With these steps done, you're all set to cook. Taking a little extra time to prep your ingredients creates a smoother, more enjoyable path to that satisfying first bite of Lemon Garlic Shrimp Pasta.

Cooking Tips and Tricks

Keep a close eye on the garlic—it can turn from golden perfection to burnt and bitter quickly. Sauté it gently until just fragrant, about 1-2 minutes.

For the shrimp, watch for that moment when they turn pink and opaque. They should be C-shaped and tender. A quick 3-4 minutes on medium heat usually does the trick. Remember, they'll keep cooking a little from residual heat, so it's better to undercook slightly.

Pro tip: Reserve a small cup of pasta water before draining. This starchy water helps emulsify your sauce, making it a touch creamier without changing the flavor.

For a richer sauce, add a splash of cream. Just a few tablespoons can give your pasta a smooth, velvety finish. Want to mix it up? Try whole-wheat or chickpea pasta for a nutritional twist.

These simple tweaks can save you from common pitfalls and take your Lemon Garlic Shrimp Pasta to new heights. Enjoy the process and savor every bite!

Chef sautéing shrimp in a pan with lemon and garlic

Recipe

Ingredients:

  • 8 oz linguine
  • 1 1/4 lb large shrimp, peeled and deveined
  • 2 tablespoons extra virgin olive oil
  • 6 tablespoons unsalted butter, divided
  • 4 cloves garlic, finely minced
  • 1 teaspoon crushed red pepper flakes
  • Salt and black pepper to taste
  • 1 teaspoon dried oregano
  • 4 cups fresh baby spinach leaves
  • 1/4 cup grated Parmesan cheese
  • 2 tablespoons fresh parsley, chopped
  • 1 tablespoon freshly squeezed lemon juice

Instructions:

  1. Cook linguine until al dente. Reserve a cup of pasta water, then drain and set aside.
  2. In the same pot, heat olive oil and 2 tablespoons butter over medium heat. Sauté garlic until fragrant, about 1-2 minutes.
  3. Add shrimp, season with salt, pepper, and red pepper flakes. Cook until just pink, about 3-4 minutes, then remove and set aside.
  4. Add 2 more tablespoons butter to the pot. Add spinach and oregano, cooking until spinach wilts.
  5. Return shrimp and linguine to the pot. Add remaining butter, Parmesan, parsley, and lemon juice. Stir to combine, adding reserved pasta water as needed for desired sauce consistency.
  6. Adjust seasoning and serve hot.

Alternative Ingredients and Variations:

  • Substitute linguine with spaghetti, fettuccine, or gluten-free pasta.
  • Replace shrimp with chicken, scallops, or plant-based protein like tofu or chickpeas.
  • For dairy-free, use nutritional yeast instead of Parmesan and a dairy-free butter alternative.
  • Add cherry tomatoes, mushrooms, or asparagus for extra variety.
  • For a creamier version, add a splash of heavy cream or cream cheese to the sauce.

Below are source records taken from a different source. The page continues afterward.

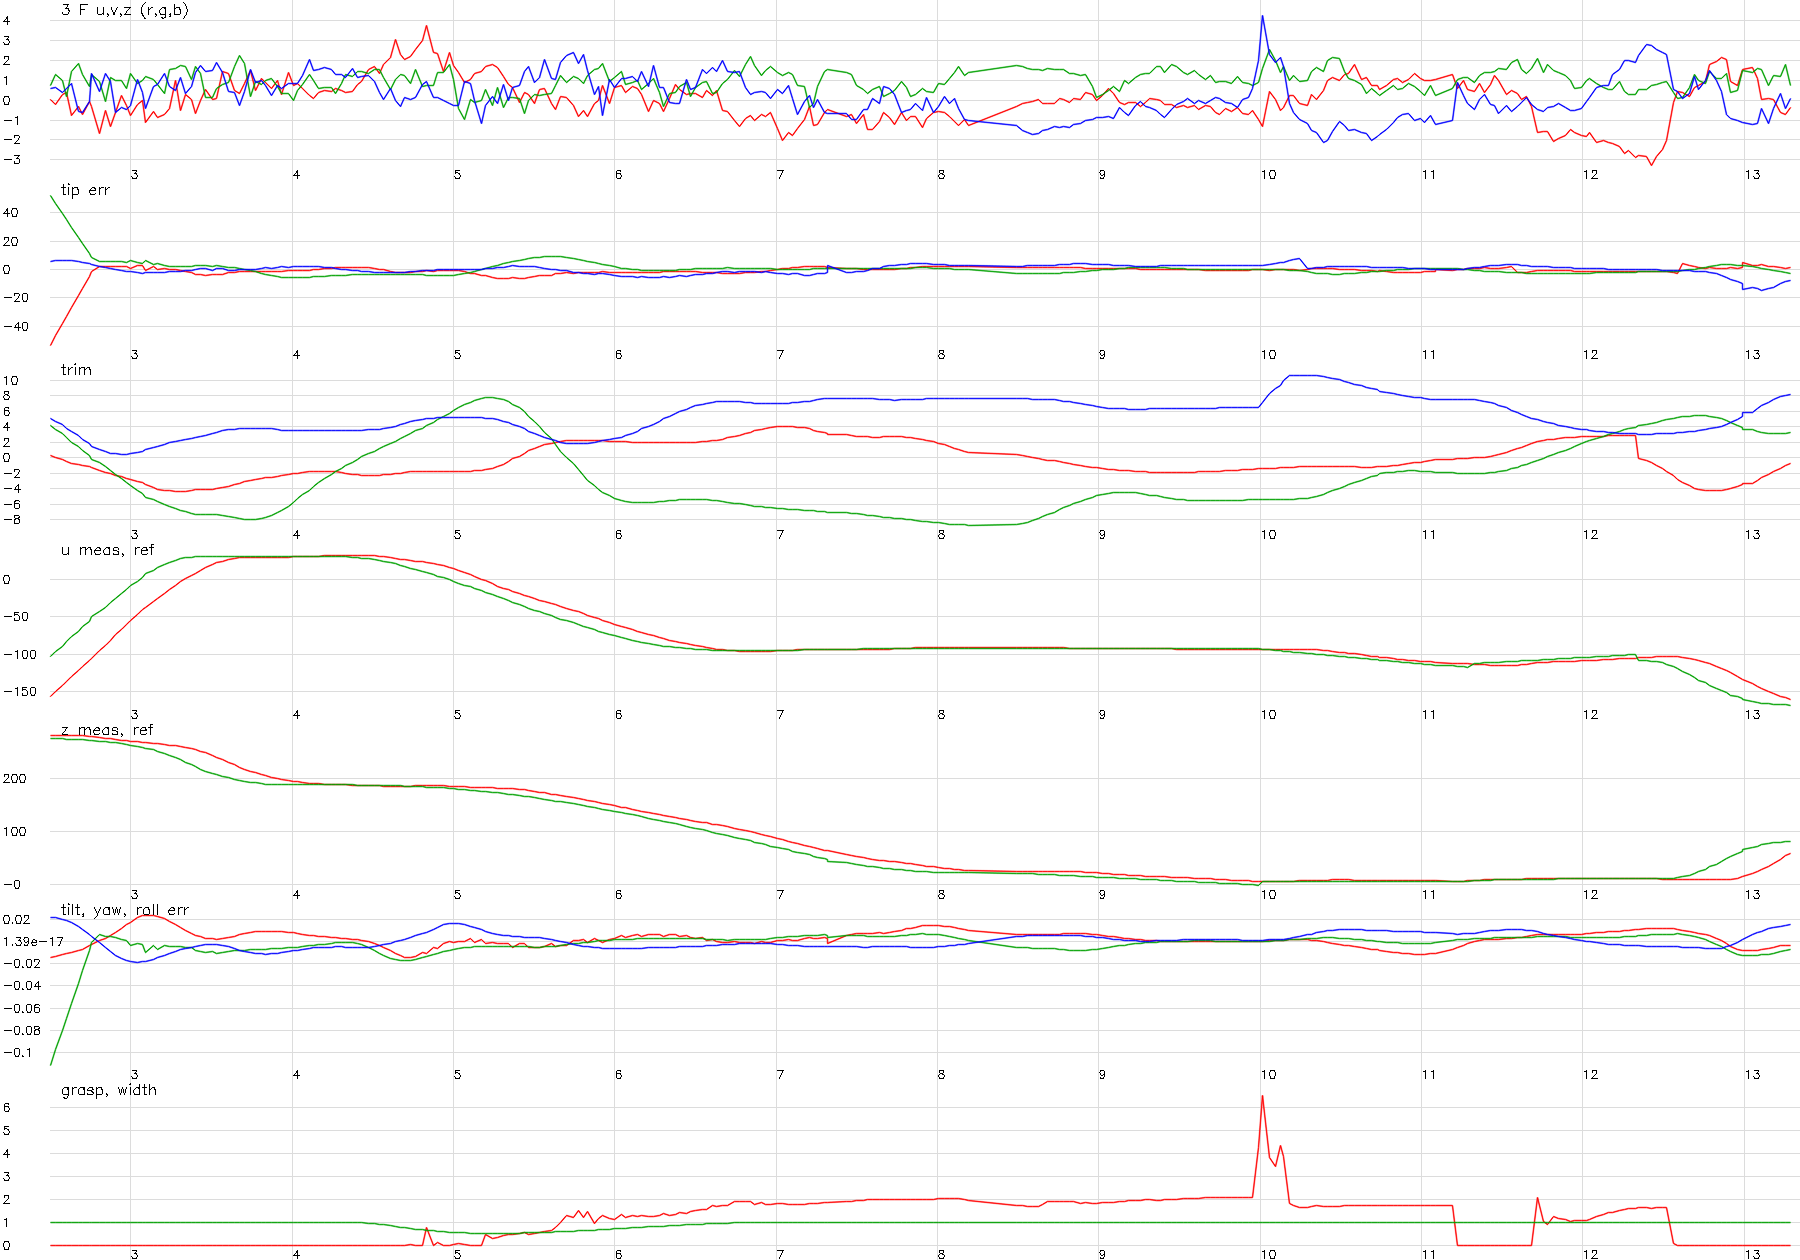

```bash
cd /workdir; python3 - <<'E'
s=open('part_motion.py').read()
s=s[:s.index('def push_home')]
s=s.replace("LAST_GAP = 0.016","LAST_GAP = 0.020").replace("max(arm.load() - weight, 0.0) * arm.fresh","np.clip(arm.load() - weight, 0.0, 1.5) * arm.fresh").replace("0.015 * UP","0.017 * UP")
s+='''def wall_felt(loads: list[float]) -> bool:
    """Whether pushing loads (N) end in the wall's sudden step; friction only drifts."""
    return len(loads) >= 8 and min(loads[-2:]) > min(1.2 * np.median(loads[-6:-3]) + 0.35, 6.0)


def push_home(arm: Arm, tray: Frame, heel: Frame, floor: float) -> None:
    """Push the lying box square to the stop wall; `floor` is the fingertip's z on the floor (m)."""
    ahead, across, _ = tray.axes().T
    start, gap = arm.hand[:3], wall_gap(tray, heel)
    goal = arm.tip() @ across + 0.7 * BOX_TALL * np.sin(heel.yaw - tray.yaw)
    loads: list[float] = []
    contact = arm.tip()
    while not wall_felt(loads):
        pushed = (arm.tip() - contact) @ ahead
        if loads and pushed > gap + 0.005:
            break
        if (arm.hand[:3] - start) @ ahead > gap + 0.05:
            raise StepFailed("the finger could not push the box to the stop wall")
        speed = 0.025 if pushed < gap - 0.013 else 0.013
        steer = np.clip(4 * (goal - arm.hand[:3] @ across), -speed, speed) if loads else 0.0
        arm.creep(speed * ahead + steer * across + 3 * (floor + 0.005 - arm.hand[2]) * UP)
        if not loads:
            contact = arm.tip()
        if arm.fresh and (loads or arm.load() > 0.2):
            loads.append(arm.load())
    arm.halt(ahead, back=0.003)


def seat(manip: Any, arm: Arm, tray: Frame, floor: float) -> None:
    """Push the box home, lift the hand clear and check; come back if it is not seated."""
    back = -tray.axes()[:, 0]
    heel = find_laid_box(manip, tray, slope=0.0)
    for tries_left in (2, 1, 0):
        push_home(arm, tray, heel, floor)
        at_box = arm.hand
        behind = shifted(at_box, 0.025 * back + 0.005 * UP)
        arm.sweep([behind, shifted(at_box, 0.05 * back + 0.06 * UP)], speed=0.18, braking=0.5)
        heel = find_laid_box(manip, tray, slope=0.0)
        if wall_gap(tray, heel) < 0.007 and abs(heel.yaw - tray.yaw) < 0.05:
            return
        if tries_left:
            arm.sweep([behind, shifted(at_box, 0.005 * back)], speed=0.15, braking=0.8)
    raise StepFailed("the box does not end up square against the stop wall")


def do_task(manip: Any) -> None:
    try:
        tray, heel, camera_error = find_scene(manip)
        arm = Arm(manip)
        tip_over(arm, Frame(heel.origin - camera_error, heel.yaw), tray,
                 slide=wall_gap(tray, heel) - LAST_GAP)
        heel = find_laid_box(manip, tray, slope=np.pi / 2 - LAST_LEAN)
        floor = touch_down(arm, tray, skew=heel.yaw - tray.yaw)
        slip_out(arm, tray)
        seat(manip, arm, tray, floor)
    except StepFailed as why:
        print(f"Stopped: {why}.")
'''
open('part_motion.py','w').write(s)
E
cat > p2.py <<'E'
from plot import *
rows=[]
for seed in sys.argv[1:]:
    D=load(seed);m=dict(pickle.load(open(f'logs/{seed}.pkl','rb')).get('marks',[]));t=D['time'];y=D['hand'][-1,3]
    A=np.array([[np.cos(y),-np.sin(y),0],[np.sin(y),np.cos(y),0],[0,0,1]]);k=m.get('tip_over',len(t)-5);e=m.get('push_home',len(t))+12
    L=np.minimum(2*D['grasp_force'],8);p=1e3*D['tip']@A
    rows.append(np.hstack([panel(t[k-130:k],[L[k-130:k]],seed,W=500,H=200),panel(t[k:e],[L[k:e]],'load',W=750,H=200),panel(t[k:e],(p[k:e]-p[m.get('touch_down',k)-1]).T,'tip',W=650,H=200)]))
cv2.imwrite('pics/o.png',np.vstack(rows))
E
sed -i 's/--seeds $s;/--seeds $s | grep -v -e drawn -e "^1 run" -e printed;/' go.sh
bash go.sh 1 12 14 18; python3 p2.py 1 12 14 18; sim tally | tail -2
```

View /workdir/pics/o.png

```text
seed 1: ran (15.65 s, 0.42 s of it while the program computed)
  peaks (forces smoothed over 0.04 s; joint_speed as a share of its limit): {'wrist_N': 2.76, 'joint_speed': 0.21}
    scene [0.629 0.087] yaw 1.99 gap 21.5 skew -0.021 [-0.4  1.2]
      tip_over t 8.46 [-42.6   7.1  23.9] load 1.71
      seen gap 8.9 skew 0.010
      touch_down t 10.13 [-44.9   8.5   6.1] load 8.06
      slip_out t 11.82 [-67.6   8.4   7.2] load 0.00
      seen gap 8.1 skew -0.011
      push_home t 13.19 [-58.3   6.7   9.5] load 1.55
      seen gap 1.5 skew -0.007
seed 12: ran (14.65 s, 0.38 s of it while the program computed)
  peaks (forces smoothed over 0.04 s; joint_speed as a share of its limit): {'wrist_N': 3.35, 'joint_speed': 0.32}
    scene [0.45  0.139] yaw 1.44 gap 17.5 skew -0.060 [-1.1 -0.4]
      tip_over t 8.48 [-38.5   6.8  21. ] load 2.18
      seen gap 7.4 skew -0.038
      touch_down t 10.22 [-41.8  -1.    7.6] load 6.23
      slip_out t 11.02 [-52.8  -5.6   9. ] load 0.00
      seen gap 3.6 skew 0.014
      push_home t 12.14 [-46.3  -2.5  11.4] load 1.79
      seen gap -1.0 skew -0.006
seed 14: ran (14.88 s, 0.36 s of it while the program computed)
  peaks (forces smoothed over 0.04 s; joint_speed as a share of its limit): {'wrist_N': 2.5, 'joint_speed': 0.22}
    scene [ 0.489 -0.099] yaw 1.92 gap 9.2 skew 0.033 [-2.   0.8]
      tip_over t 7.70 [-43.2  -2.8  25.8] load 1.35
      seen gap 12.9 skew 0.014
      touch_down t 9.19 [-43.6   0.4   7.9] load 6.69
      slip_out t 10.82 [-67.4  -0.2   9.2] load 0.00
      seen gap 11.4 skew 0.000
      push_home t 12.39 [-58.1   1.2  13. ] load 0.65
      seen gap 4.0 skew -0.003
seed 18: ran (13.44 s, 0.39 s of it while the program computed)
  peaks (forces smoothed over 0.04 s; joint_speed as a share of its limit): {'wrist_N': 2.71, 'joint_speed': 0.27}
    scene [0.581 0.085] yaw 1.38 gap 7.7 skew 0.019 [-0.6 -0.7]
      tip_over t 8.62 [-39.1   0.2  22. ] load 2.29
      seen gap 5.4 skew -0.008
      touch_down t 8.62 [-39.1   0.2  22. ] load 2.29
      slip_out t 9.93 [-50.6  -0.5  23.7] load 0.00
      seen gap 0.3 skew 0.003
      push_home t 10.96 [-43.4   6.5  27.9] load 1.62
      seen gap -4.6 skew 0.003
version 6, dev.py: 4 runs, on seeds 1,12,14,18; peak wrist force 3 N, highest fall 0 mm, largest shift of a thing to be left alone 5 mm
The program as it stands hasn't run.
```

Nutritional information (per serving):

kcal: 452
carbohydrates: 37g
protein: 28g
fat: 24g
saturated fat: 11g
cholesterol: 225mg
sodium: 328mg
fiber: 3g
sugar: 1g

  1. Rudrappa U. Shrimp, nutritional value per 100 g. Nutrition and You. 2019.
  2. U.S. Department of Agriculture. FoodData Central. 2019.
  3. Mozaffarian D. Dietary and Policy Priorities for Cardiovascular Disease, Diabetes, and Obesity. Circulation. 2016;133(2):187-225.